I think it’s only teh gheys that are born that way. At least according to Feminism (to be fair, some strands, not all), lesbianism is a political choice. As Sheila Jeffries put it, a lesbian is not a woman who fucks women, it’s a woman who does not fuck men.
Unkind persons might suggest that this kind of lesbian is actually a phallophobic heterosexual, but far be it from me to cast such aspersions.
Steve, classic
https://www.youtube.com/watch?v=8Z4bTOxYYGY
Extended Paper Bag Scale (EPBS), in ascending order of awfulness:
One Bagger: she has to wear a bag over her head before you can shag her
Two Bagger: you have to wear a bag over your head as well to guard against the unfortunate possibility of her’s bursting
Crocadillyhorrendapig: Can only be shagged with the light off and while inebriated to the point of recklessness
One-armer: if you wake up in the morning with your arm round her, you gnaw it off instead of waking her up
Two-armer: if you wake up in the morning with your arm round her, you gnaw it off instead of waking her up, and then you gnaw the other arm off as well, to stop you doing anything so fucking stupid ever again.
We had the choice of French, Spanish, or Latin in school. Cockney was not an option.
LY,
Not English? That seems an obvious omission.
BiCR, you forgot the three-bagger: one for her, one for you in case her’s falls off, and one for your dog so he’ll still respect you in the morning.
“How much of feminism is just a strategy for spiky haired fat women to increase their chances of snogging confused young student lasses?”

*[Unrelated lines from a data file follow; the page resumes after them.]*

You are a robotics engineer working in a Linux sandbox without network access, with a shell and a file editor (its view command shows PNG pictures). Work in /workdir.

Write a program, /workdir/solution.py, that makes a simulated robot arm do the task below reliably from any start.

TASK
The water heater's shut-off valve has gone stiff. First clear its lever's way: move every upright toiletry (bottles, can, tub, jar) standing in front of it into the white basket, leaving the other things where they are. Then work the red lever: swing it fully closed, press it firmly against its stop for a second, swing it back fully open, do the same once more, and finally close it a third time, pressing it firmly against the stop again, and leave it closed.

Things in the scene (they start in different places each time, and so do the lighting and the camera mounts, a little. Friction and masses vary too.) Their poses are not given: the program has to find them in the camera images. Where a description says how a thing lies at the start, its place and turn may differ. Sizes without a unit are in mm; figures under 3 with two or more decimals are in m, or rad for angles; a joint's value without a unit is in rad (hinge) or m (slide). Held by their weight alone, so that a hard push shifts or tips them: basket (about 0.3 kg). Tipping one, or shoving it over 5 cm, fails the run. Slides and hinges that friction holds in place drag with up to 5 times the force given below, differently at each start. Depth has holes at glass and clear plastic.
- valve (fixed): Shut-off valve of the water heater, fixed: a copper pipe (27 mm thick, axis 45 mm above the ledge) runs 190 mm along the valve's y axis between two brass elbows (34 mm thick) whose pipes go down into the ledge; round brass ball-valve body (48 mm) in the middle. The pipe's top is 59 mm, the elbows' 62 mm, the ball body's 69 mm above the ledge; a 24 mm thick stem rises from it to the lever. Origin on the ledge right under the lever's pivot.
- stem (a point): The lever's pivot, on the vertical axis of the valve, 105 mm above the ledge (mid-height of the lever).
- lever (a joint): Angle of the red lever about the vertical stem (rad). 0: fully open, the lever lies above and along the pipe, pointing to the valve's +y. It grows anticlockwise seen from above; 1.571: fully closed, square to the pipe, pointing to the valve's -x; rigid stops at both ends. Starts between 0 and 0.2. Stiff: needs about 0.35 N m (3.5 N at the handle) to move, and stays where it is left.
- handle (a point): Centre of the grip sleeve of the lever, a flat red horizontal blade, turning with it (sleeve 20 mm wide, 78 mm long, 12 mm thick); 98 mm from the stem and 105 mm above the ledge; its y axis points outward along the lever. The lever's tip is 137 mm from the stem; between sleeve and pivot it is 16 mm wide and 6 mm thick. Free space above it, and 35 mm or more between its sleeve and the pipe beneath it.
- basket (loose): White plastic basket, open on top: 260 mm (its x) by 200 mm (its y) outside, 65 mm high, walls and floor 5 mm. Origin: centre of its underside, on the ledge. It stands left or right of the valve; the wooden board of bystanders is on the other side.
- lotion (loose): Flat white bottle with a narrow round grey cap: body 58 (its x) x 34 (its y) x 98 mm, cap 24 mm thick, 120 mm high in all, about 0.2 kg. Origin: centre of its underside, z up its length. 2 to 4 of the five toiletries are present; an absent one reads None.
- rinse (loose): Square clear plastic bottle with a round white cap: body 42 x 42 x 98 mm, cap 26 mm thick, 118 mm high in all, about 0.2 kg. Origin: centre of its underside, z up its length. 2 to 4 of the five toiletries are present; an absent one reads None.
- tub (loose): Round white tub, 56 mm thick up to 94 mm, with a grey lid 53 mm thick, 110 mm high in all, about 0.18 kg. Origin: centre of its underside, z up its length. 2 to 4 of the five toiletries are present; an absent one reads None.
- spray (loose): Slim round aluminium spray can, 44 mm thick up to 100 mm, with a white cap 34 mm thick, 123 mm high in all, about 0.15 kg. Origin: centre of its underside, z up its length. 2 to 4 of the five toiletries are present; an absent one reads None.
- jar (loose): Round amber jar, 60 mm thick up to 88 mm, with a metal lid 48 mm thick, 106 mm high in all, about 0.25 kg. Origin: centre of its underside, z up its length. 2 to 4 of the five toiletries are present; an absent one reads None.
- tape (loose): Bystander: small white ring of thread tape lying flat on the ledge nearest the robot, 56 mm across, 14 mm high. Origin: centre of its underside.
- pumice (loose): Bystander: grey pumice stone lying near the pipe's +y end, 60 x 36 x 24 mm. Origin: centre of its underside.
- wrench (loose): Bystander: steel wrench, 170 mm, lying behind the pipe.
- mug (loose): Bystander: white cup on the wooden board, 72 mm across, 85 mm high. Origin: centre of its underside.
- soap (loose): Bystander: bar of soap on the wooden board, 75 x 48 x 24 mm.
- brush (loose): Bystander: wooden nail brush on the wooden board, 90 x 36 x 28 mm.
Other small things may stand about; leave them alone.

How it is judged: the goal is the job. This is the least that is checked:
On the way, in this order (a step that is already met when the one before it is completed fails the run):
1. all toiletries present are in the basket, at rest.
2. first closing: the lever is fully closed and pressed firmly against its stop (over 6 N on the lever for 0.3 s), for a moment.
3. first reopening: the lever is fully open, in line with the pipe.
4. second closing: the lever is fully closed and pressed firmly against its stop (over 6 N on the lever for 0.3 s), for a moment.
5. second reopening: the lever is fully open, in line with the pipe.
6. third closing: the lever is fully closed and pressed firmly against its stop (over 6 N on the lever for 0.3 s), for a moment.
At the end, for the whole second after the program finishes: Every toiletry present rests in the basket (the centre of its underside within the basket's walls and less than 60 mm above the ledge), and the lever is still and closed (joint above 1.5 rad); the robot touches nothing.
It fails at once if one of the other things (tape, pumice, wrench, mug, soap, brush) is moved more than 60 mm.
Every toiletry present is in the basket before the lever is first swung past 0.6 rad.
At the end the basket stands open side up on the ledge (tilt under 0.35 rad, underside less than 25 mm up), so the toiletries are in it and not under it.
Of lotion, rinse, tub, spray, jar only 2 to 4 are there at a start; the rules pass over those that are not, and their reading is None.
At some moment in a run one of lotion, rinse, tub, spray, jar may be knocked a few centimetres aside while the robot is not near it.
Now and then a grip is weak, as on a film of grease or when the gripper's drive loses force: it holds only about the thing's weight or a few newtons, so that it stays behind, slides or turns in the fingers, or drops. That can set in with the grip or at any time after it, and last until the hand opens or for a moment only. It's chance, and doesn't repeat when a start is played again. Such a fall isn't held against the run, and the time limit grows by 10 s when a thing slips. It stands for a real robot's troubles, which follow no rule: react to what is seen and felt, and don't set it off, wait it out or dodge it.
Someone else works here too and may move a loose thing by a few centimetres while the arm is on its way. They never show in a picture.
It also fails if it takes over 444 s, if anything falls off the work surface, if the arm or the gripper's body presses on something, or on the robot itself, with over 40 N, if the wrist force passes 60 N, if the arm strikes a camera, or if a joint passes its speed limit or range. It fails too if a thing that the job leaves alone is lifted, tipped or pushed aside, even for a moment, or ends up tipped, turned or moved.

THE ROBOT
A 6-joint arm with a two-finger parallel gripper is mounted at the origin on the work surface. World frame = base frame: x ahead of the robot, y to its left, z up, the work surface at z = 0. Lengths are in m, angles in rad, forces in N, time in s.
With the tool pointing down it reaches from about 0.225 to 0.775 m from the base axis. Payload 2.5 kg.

Hmm, an option. Spiky hair is easy, the fat bit…well, yes (a bit), just the ‘woman’ part to pull off.
Looks like she’s read the Forever War, and found some things to her liking there….
Actually, it looks like she’s had a head-on collision with a Max Factor truck.
Jack I highly doubt anyone in England would can what we speak English.
Yes that is an open invitation to rip on the American language with the same roots as English. Australian’s would be best to watch from the sideline.
Dennis the Peasant – “Actually, it looks like she’s had a head-on collision with a Max Factor truck.”
Jessica Valenti has already written her “I hate it that men don’t fancy me any more” article. Clearly Ms Marcotte is not far behind.
Jessica Valenti has already written her “I hate it that men don’t fancy me any more” article. Clearly Ms Marcotte is not far behind.
That article was Valenti’s masterpiece… you just can’t be less self-aware than that.
Amanduh’s always looked like that. It always tickled me that on the one hand she’d be raving about how awful me are and on the other hand slathering on enough makeup to cover RuPaul from head to toe.
Dennis the Peasant – “It always tickled me that on the one hand she’d be raving about how awful me are and on the other hand slathering on enough makeup to cover RuPaul from head to toe.”
Has anyone ever seen them in the same room together?